2. The method as claimed in claim 1, wherein the images in the image database are obtainable by referring to the respective representative images in accordance with the predetermined similarity level.
3. The method as claimed in claim 1, further comprising a step of forming the groups into a hierarchical structure, wherein the forming step further includes the steps of:
a) extracting a further query image from the representative images in the representative image classification database;
b) searching, according to a further predetermined similarity level, for a further representative image resembling the further query image in a further representative image classification database in which groups of images are represented by respective further representative images;
c) registering the further query image as a new further representative image in the further representative image classification database when no resembling further representative image is found as a result of the search according to the further predetermined similarity level; and
d) adding the further query image into a group represented by the resembling further representative image found as a result of the search according to the further predetermined similarity level.
4. The classification method as claimed in claim 3, wherein the hierarchical structure is formed as layers of a directory of a file system for managing the images in the image database.
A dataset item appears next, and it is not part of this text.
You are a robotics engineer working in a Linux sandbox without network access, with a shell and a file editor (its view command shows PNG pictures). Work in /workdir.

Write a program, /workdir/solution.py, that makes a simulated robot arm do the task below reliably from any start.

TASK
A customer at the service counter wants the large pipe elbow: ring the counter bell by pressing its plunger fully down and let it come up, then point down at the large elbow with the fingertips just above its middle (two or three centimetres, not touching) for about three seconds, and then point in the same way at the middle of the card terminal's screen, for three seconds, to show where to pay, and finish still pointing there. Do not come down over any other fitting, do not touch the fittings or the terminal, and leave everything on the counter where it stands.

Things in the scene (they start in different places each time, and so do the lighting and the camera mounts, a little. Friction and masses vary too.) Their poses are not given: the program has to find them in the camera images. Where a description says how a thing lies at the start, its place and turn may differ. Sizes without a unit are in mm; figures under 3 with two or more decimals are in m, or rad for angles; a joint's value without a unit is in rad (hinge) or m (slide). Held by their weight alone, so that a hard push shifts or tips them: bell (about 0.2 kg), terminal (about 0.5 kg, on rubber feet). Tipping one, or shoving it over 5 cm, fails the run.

5. An image feature space display method comprising the steps of:
a) determining k representative points (k being an integer which is more than 1) in a feature space in response to a distance between points in the feature space and representative points representative of a plurality of feature spaces surrounding the feature space;
b) obtaining k sub-feature spaces by evenly allocating the points in the feature space into k representative points;
c) dividing a display space into sub-display regions of k segments, the display space being divided in a manner so that the sub-feature spaces correspond to the sub-display regions;
d) repeating the steps a) through c) until the sub-feature spaces and the sub-display regions are divided into minimum units, respectively; and
e) arranging each image included in a minimum unit of a sub-feature space to a corresponding one of the minimum units of the sub-display regions.
6. The image feature space display method as claimed in claim 5, wherein the display space is two dimensional, wherein the feature space and the display space are divided into four sub-feature spaces and four sub-display regions in a grid manner, respectively, wherein the representative points are disposed proximally with respect to two feature spaces which are arranged adjacent to each other and tangent to the sub-feature spaces, and thus disposed distally with respect to two other feature spaces which are arranged adjacent to each other but not tangent to the sub-feature spaces.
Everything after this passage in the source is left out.